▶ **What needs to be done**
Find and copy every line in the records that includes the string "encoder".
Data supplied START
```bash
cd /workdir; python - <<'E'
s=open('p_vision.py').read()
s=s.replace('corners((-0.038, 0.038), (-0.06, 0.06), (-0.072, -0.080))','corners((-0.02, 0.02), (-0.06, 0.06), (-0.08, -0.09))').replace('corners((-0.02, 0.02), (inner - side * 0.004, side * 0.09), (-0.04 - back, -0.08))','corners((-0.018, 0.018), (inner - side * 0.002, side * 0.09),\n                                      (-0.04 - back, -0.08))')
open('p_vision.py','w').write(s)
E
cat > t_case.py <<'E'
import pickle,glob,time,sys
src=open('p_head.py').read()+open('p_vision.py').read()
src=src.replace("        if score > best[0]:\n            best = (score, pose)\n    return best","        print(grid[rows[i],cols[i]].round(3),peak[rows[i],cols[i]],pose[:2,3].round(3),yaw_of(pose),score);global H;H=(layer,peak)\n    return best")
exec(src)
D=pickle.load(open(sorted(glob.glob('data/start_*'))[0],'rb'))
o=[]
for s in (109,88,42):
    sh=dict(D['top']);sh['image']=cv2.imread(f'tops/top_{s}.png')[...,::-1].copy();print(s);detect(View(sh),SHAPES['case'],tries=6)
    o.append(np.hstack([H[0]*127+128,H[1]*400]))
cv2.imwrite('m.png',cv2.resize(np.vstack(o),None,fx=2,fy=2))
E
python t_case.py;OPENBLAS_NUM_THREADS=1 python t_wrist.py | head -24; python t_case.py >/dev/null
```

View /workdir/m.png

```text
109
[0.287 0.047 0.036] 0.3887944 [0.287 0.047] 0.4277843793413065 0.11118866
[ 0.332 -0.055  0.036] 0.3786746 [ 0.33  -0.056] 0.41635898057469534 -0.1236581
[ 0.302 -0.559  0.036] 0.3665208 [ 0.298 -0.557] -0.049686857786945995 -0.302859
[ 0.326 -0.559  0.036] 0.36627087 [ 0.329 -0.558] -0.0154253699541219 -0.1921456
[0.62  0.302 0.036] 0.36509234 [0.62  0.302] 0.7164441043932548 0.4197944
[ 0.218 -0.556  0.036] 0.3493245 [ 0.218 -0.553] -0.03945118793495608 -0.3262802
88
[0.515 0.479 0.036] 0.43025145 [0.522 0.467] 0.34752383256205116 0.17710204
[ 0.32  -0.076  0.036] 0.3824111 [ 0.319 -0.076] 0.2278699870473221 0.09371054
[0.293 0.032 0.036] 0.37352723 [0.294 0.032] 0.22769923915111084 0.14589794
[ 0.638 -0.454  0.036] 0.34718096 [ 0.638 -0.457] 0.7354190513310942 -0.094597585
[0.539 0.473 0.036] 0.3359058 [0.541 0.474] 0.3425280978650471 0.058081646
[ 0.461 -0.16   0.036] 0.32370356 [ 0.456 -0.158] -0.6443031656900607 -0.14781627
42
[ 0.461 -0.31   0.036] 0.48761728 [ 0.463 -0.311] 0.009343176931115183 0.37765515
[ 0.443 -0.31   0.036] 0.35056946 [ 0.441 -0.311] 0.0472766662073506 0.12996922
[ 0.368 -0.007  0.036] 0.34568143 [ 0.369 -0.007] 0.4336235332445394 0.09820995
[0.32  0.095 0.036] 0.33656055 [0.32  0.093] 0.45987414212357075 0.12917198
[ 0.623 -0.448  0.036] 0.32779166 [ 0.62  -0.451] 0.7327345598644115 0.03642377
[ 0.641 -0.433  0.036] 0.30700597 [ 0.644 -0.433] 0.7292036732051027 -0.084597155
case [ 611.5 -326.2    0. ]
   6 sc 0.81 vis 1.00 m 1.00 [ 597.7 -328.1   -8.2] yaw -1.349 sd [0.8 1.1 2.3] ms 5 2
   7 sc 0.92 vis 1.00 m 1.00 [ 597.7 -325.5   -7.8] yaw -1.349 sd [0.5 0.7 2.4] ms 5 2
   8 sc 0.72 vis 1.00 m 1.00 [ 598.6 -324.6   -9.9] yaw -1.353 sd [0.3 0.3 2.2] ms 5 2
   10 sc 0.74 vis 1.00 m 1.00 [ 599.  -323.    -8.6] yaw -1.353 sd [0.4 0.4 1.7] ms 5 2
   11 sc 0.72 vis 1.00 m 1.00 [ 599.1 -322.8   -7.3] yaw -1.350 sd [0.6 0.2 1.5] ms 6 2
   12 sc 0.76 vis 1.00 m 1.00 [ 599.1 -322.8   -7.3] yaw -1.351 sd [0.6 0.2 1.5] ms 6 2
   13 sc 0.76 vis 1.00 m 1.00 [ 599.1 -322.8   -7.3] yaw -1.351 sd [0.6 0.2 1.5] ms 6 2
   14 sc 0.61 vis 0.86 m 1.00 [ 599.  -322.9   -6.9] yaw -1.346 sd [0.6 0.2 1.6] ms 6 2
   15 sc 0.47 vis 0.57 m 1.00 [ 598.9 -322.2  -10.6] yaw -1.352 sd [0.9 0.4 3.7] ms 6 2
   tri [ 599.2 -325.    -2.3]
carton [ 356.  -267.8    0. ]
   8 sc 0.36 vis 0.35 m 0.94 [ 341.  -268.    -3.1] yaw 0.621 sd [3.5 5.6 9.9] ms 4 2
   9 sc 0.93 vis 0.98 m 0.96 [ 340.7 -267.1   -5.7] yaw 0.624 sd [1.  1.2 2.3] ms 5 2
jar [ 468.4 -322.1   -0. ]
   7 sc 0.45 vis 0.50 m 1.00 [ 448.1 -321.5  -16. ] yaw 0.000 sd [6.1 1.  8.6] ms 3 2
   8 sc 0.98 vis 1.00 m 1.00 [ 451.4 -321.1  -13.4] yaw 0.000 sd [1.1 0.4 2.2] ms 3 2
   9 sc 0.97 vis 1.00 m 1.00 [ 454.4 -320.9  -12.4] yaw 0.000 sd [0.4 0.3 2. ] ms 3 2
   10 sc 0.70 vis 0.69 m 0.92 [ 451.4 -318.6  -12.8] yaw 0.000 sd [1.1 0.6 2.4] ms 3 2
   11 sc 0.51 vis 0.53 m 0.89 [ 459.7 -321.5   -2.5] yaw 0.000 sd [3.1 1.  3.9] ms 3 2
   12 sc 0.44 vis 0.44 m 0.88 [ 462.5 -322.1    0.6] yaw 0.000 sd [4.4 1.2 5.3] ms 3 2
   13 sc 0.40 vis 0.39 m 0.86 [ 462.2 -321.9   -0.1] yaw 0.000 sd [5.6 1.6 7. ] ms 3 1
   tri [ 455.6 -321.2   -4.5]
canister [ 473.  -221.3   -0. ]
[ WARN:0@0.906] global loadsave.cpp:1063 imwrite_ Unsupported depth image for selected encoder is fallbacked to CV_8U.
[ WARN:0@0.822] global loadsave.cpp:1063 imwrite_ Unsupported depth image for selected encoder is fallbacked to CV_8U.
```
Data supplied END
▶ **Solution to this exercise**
[ WARN:0@0.906] global loadsave.cpp:1063 imwrite_ Unsupported depth image for selected encoder is fallbacked to CV_8U.
[ WARN:0@0.822] global loadsave.cpp:1063 imwrite_ Unsupported depth image for selected encoder is fallbacked to CV_8U.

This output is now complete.